If psallo authorizes instrumental music, it only authorizes stringed instruments.

The word means to touch the strings. Therefore, any wind instrument is out; I couldn’t use drums or a tambourine; I could not use an electronic keyboard. I could only use a stringed instrument.

Furthermore, the piano would be out. Yes, I know that the piano has strings, but you do not touch them when you’re playing. You hit keys that move hammers that touch the strings. Psallo means to touch the finger to the string. If I were using a guitar, I couldn’t use a pick. I’d literally have to touch the strings.

Those who affirm that psallo authorizes instrumental music overlook the fact that words change.

F. F. Bruce, a well-known evangelical scholar of the late 20th century, wrote, “Words are not static things. They change their meaning with the passage of time.”

We all know that words change meaning. Those of you who use the KJV understand that “conversation” in the 1600’s meant “manner of life” and today it means “manner of speaking.” If you watch the Flintstones, you’ll have a “gay ol’ time.” I seriously doubt that those lyrics would be written that way today. I’m a major Stephen King fan. I just finished reading ‘salem’s Lot-written in the early 1970’s. There is a word King uses repeatedly in the book that was a common, everyday word then, but the word has a somewhat vulgar meaning today. King never uses it in the vulgar sense, but in the everyday use of the 1970’s.

The term psallo drastically changed its meaning over the course of time. E. A. Sophocles’ Greek Lexicon of the Roman and Byzantine Periods (From B.C. 146 to A.D. 1100) defines psallo as “chant, sing religious hymns.

The Septuagint, the Greek translation of the Old Testament completed about 250 years before Jesus, had a major influence on the development of psallo in the New Testament’s usage of the term.
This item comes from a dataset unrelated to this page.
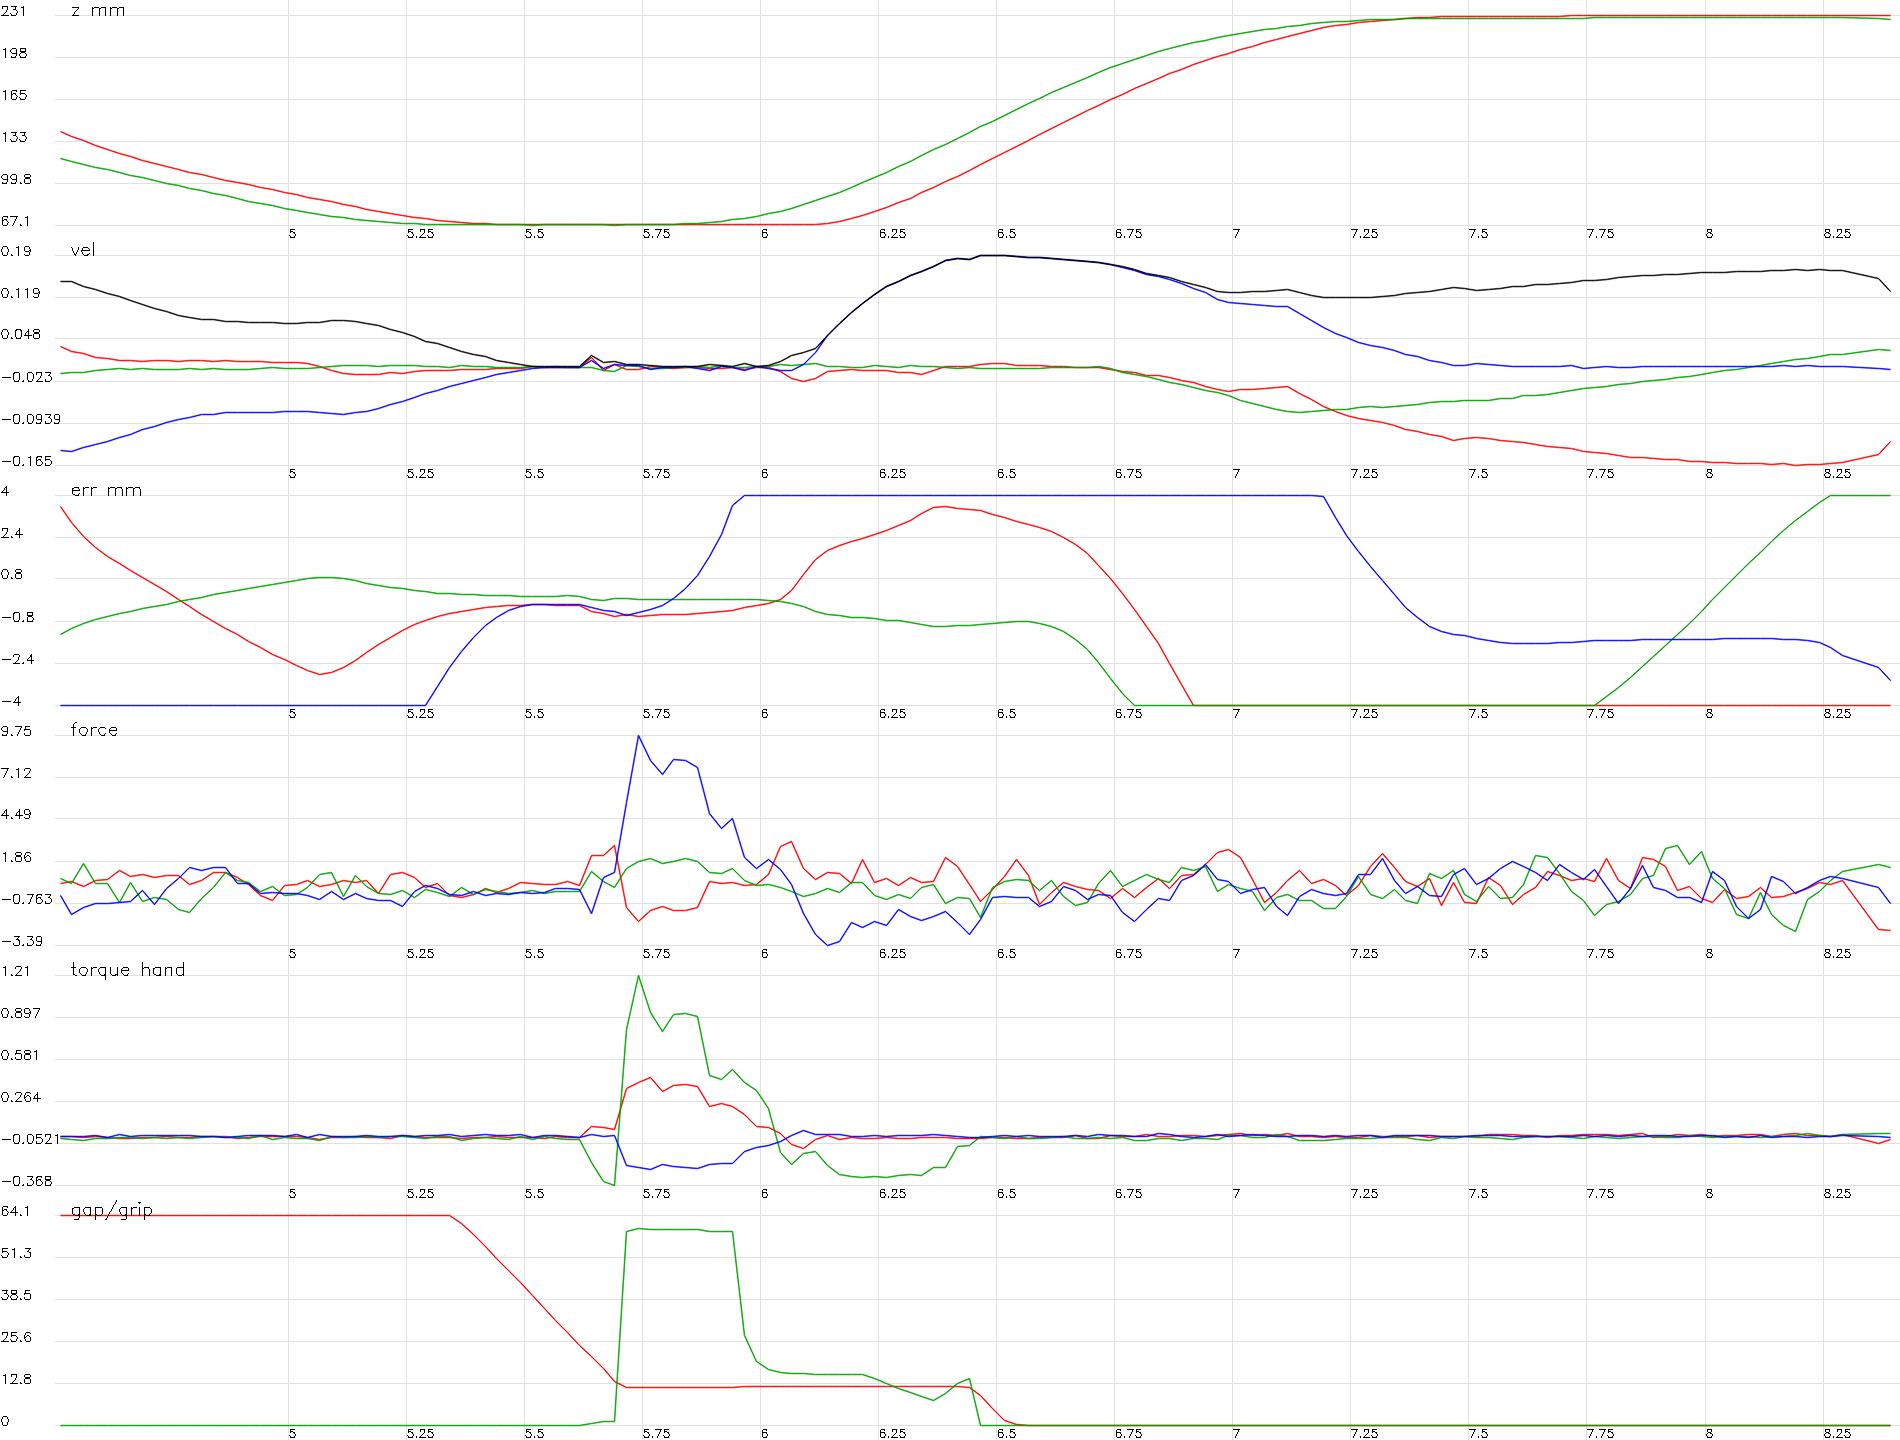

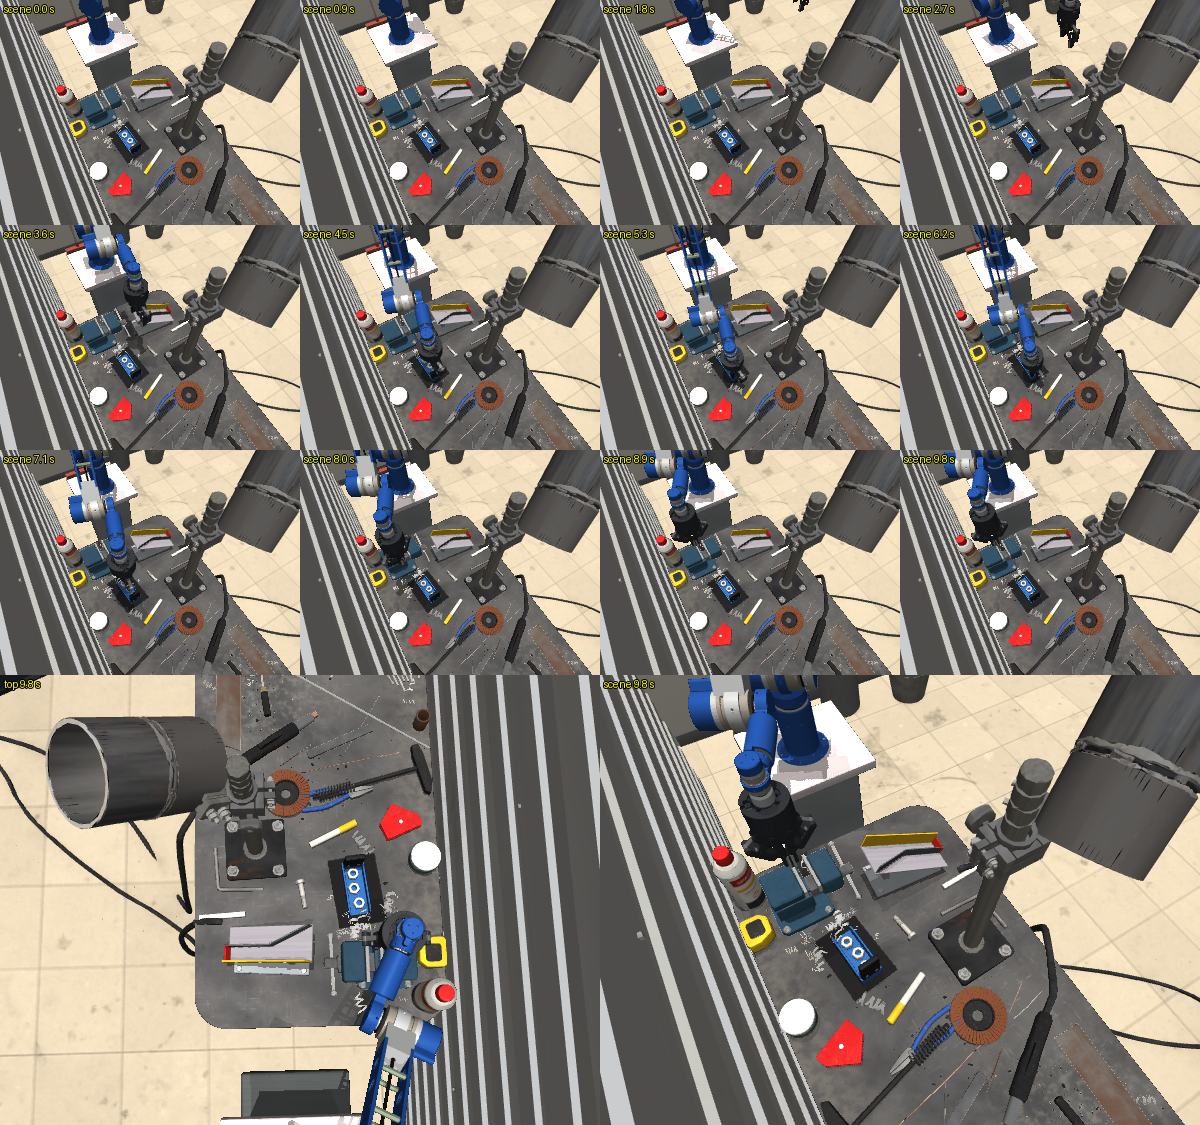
There are places in the Greek Old Testament where psallo certainly means to sing on a stringed instrument. “Whenever the harmful spirit from God was upon Saul, David took the lyre and played it with his hand” (1 Sam 16:23). “Then a harmful spirit from the LORD came upon Saul, as he sat in his house with his spear in his hand. And David was playing the lyre” (1 Sam 19:9). It is important to notice that in both of those passages the instrument is mentioned in the context. It’s not just that there was playing, but the author informs us precisely what the instrument was upon which the playing took place.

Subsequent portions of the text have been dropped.